SILICON.

Symbol, Si; combining proportion, 21.3.

The great Berzelius was the first to obtain this element in 1823. Silicon in the pure state is a dark brown powder; if ignited at a very high temperature it assumes a chocolate colour, which is supposed to be the allotropic condition, because it no longer burns when heated moderately in oxygen or air, and is not attacked by hydrofluoric acid. The most interesting combination of silicon is the teroxide called silicic acid, silica (SiO3). Silicon is next to oxygen so far as regards its plentifulness, and is found in the state of silica in nearly every mineral, but especially in rock crystal, quartz, flint, sand, jasper, agate, and tripoli.
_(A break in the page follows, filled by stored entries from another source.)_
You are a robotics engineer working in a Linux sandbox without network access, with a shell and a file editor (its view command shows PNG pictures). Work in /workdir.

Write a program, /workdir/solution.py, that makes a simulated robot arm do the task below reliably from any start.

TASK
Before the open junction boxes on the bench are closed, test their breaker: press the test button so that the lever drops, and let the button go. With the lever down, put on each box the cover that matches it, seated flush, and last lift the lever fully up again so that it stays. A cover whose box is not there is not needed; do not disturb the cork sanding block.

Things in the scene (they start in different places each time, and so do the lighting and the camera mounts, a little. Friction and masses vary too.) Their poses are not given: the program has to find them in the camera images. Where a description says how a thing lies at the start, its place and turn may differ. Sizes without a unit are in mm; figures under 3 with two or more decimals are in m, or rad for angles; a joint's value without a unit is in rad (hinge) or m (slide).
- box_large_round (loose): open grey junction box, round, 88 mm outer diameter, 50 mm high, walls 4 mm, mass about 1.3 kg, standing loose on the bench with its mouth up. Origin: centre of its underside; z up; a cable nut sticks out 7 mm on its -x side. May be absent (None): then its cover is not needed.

It is largely used in the manufacture of glass, and a most useful "soluble glass" is obtained by melting together in a crucible fifteen parts of sand, ten parts of carbonate of potash, and one part of charcoal.

Cold water merely washes away the excess of alkali, and after this is done the powdered soluble glass may be boiled with water in the proportion of one of the former with five of the latter, when it gradually dissolves; the solution may be evaporated to a thick pasty fluid, which looks like jelly when cool, and on exposure to the air in thin films changes to a transparent, colourless, brittle, but not hard glass. Wood, cotton, and linen fabrics are rendered less combustible when coated with this glass, which excludes the oxygen of the air, and it has lately been employed to fill up the porous and capillary openings in stone exposed to the atmosphere, and is stated to be very efficacious as a preservative of the stone in some cases.